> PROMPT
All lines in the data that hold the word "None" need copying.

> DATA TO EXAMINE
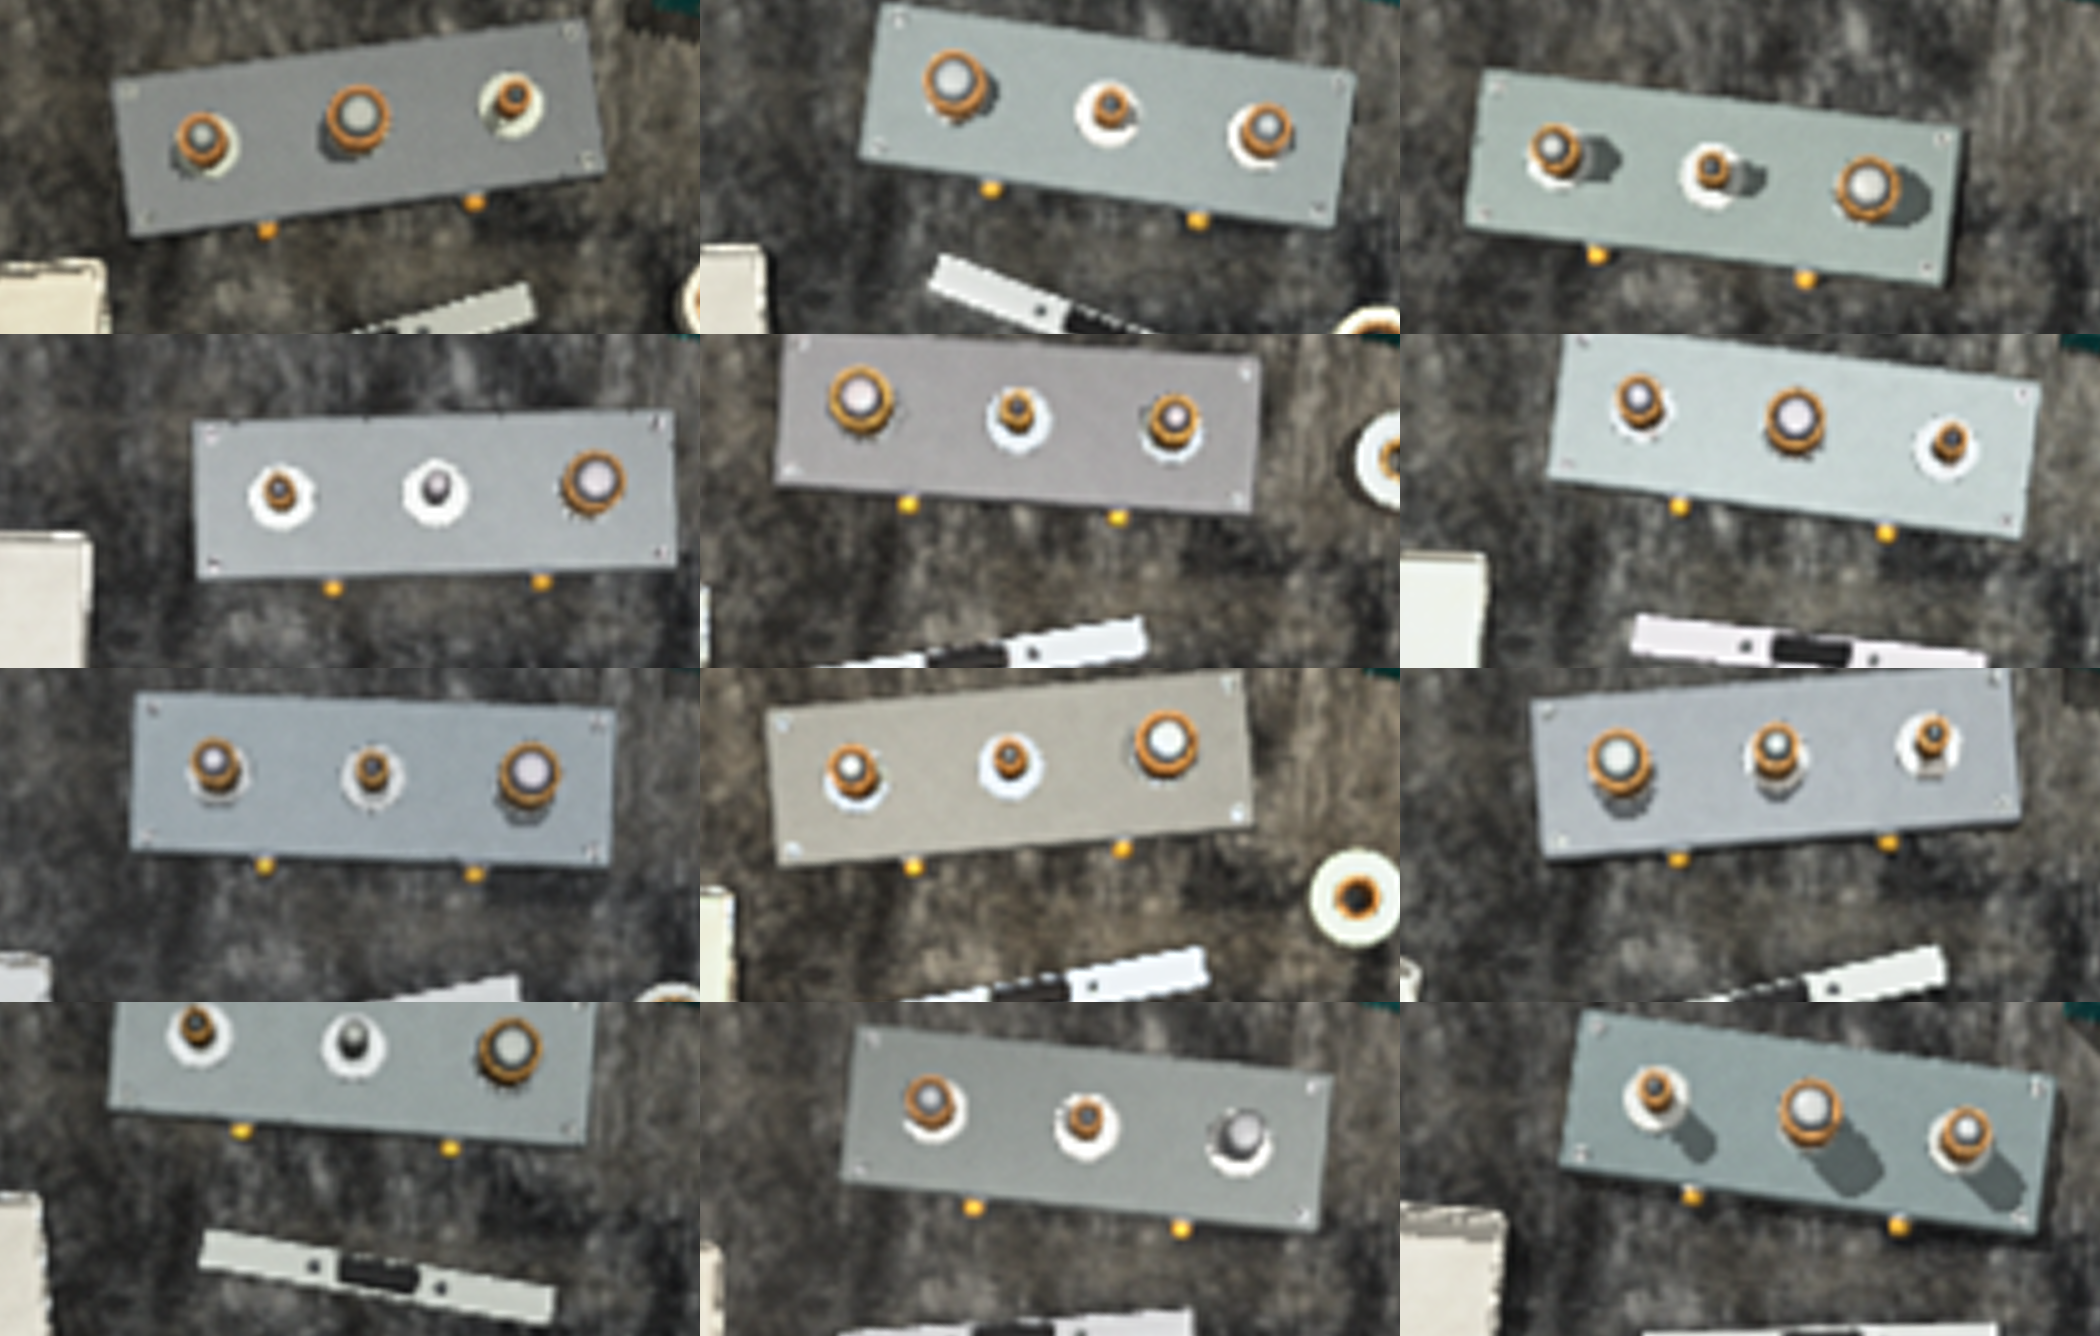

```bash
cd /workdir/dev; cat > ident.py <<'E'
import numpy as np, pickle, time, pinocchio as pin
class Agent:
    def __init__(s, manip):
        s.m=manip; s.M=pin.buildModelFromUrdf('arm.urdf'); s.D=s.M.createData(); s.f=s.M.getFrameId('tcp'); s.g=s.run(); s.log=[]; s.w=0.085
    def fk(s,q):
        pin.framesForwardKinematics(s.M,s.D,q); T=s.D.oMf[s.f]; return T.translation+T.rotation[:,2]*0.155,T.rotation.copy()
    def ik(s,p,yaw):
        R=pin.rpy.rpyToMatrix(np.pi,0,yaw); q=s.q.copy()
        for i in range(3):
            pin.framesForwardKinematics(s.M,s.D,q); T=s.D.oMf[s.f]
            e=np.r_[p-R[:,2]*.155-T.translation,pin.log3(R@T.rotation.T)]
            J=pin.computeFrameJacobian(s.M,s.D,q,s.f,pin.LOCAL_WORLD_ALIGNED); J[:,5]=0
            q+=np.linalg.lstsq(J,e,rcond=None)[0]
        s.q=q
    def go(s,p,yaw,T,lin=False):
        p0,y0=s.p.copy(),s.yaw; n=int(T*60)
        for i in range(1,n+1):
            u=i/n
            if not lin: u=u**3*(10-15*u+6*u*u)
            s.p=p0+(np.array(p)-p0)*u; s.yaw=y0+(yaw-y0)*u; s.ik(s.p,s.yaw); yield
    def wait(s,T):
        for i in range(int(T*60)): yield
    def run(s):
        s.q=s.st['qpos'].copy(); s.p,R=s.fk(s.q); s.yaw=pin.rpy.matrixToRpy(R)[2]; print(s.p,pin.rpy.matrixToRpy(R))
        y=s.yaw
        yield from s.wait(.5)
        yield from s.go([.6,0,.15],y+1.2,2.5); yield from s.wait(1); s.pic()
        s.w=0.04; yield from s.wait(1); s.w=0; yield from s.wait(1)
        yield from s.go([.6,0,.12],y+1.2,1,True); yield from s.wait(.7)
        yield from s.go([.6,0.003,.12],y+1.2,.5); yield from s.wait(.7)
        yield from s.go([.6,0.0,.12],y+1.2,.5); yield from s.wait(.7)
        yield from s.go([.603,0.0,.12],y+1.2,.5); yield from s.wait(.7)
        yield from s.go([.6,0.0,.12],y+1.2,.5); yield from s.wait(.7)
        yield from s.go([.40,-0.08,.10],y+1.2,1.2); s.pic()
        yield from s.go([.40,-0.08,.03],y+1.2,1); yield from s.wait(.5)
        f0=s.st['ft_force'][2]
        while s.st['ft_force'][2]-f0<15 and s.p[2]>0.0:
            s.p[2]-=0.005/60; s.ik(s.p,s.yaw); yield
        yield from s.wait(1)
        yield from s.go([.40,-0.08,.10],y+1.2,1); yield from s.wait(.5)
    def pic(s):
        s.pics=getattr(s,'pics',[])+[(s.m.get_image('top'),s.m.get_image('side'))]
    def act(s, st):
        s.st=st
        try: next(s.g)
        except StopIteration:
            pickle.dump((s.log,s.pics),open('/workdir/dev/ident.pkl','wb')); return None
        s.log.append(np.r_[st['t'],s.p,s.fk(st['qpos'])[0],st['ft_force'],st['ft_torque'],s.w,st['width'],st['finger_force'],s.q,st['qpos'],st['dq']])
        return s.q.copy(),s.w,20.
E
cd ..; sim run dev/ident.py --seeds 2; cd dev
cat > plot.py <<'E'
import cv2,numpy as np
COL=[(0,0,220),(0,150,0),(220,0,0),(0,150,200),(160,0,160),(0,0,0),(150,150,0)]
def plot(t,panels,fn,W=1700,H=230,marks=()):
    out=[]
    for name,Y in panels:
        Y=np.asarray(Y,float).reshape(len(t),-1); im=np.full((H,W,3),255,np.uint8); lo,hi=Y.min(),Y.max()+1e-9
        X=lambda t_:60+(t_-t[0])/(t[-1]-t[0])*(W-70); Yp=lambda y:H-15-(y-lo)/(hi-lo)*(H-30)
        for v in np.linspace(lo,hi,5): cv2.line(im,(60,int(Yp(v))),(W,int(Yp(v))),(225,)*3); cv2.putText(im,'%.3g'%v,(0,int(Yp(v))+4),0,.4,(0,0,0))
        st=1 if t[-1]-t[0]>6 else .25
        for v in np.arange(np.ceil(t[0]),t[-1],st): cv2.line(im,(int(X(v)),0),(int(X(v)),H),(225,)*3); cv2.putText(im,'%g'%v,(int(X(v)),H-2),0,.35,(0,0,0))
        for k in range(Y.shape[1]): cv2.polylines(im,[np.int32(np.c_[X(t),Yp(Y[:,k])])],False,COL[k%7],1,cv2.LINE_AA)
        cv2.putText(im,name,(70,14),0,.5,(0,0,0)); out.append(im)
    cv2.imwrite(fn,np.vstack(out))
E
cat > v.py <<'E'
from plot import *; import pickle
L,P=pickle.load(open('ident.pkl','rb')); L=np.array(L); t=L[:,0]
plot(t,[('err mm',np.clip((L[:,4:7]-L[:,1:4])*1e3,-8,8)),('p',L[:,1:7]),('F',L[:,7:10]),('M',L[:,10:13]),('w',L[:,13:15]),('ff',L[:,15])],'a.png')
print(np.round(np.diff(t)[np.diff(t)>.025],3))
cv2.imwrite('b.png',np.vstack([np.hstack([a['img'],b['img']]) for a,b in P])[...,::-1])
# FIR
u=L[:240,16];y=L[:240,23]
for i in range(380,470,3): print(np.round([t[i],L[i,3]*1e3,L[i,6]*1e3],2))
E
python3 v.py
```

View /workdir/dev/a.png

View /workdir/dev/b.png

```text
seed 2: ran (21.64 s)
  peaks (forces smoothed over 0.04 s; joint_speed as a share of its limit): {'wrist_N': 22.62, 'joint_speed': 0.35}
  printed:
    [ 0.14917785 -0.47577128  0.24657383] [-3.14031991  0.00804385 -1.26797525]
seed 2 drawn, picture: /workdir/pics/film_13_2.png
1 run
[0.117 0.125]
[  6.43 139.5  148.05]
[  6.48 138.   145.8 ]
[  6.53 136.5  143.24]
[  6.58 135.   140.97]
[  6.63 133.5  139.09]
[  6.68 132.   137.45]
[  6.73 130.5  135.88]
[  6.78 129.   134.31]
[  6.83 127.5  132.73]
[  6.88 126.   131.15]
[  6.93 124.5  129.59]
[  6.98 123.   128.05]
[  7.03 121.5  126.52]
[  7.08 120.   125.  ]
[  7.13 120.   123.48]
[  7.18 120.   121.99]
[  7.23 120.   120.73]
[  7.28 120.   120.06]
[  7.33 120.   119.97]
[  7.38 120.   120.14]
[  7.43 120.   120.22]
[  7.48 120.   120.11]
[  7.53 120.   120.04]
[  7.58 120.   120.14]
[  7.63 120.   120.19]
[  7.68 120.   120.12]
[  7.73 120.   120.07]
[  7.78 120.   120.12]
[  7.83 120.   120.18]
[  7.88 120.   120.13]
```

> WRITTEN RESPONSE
            q+=np.linalg.lstsq(J,e,rcond=None)[0]
            pickle.dump((s.log,s.pics),open('/workdir/dev/ident.pkl','wb')); return None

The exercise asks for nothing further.